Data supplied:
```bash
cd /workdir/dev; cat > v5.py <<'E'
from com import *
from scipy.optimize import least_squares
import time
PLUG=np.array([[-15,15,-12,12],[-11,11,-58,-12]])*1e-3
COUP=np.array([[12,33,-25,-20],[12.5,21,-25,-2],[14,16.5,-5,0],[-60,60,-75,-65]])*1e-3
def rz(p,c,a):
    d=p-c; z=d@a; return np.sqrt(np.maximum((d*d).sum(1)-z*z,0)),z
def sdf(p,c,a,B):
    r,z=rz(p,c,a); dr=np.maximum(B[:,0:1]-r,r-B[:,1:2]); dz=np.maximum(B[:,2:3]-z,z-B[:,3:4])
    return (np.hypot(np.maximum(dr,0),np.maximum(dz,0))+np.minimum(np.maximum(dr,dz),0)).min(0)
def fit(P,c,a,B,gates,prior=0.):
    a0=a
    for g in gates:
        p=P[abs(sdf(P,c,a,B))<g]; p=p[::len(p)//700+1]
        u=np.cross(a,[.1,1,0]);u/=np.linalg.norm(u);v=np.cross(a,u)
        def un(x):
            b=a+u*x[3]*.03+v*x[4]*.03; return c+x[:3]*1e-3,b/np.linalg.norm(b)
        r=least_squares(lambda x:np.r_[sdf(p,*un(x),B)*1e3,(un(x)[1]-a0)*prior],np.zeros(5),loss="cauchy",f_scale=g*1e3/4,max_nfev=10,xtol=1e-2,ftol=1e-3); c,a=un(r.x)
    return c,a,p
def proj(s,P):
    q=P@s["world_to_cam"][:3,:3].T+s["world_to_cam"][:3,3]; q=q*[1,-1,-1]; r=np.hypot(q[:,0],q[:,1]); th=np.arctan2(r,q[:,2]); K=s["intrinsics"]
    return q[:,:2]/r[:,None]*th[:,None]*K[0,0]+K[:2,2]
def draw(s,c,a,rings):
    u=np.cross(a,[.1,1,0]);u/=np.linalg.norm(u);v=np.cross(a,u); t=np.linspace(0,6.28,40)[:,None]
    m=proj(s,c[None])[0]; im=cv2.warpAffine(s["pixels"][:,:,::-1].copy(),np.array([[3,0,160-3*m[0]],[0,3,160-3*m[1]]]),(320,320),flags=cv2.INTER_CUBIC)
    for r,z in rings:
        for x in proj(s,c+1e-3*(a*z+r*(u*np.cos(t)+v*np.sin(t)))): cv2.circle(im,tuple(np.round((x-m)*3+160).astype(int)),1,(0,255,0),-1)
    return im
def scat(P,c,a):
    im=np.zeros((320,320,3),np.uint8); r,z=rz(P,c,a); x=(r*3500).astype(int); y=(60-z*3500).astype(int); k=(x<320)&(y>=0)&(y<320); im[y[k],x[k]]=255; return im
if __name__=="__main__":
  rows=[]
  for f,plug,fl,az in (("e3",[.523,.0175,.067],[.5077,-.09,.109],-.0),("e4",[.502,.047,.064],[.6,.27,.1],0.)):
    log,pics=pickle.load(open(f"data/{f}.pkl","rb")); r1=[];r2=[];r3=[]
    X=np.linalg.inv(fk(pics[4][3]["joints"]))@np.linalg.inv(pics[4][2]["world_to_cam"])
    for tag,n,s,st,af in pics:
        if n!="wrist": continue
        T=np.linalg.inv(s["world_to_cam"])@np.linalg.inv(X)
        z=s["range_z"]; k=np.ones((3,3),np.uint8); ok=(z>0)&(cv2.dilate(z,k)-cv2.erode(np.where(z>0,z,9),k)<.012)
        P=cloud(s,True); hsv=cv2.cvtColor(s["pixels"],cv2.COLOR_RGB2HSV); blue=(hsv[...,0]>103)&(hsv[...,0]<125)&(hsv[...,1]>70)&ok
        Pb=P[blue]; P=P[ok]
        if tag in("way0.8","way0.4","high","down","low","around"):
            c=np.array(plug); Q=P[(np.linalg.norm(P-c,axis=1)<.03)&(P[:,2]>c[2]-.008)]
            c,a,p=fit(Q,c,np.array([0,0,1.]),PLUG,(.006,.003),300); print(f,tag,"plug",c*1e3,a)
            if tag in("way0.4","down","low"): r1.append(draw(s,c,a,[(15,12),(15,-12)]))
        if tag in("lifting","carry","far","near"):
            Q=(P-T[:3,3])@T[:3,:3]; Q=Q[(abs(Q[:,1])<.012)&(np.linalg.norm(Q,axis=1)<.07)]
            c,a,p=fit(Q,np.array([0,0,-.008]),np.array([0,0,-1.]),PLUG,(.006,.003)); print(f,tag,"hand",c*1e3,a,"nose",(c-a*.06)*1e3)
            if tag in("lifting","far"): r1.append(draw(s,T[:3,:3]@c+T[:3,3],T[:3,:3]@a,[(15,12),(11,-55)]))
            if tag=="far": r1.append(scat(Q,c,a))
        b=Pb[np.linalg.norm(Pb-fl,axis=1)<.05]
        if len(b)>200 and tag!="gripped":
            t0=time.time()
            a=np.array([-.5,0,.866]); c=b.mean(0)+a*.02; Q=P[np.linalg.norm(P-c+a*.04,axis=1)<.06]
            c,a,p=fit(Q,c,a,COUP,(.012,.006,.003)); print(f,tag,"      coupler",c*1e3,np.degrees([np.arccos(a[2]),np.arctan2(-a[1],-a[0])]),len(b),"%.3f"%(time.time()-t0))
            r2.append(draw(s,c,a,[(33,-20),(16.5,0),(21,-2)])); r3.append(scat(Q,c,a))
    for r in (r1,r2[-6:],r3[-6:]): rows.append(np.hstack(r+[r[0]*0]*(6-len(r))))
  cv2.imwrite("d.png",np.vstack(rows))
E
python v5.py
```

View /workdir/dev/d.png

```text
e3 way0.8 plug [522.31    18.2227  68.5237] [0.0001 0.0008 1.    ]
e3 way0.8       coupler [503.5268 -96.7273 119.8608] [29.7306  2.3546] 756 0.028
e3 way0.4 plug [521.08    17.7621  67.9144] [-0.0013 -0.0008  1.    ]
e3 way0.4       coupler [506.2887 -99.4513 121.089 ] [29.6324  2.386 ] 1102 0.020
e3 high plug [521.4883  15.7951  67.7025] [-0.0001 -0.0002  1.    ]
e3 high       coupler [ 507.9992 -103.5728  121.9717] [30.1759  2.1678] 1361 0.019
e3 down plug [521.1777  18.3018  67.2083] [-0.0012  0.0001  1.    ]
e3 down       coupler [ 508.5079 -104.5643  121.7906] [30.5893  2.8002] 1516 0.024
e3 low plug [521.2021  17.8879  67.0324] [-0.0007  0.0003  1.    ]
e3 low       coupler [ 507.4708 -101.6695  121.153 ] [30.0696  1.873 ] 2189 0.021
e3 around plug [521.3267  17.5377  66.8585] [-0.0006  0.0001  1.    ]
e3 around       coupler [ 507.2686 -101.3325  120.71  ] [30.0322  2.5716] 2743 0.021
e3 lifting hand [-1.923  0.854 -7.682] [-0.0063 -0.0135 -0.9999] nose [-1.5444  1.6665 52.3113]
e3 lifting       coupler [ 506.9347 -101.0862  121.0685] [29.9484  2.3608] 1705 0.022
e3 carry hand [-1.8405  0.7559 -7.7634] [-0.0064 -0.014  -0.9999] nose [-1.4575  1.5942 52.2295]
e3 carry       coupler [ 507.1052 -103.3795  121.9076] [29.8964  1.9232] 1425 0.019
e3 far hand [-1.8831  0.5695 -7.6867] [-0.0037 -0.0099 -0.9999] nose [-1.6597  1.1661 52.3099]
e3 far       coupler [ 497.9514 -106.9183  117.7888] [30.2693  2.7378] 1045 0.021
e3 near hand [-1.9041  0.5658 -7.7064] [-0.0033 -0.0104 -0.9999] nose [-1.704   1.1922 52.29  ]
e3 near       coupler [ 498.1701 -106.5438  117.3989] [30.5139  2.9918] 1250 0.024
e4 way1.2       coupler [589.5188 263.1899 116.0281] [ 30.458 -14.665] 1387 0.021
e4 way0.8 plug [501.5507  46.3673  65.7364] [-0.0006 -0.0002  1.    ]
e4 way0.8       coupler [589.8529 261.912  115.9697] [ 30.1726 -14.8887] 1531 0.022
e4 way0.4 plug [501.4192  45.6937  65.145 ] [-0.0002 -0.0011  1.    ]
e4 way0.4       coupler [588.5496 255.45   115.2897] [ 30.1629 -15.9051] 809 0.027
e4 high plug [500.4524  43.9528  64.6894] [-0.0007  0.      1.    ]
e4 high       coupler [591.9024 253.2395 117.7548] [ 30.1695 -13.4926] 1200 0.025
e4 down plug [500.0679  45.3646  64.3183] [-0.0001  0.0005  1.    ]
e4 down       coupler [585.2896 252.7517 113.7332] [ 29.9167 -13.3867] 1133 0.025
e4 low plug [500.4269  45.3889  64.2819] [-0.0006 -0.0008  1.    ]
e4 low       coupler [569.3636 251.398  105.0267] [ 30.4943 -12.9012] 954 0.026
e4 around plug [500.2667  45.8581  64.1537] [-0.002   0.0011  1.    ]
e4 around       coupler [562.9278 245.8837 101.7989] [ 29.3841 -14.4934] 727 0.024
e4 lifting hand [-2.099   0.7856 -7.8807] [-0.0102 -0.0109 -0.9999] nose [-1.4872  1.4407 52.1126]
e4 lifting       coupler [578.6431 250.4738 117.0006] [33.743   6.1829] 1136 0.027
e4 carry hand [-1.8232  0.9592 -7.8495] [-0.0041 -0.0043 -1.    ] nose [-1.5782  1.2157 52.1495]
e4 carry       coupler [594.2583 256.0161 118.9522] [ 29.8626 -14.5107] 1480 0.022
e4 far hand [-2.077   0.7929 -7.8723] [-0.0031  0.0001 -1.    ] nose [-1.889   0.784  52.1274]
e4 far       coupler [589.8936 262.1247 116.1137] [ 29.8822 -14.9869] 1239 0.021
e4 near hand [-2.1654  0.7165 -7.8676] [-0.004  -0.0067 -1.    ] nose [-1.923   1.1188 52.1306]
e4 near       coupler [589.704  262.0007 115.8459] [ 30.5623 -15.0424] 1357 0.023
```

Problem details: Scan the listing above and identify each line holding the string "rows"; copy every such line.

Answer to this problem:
  rows=[]
    for r in (r1,r2[-6:],r3[-6:]): rows.append(np.hstack(r+[r[0]*0]*(6-len(r))))
  cv2.imwrite("d.png",np.vstack(rows))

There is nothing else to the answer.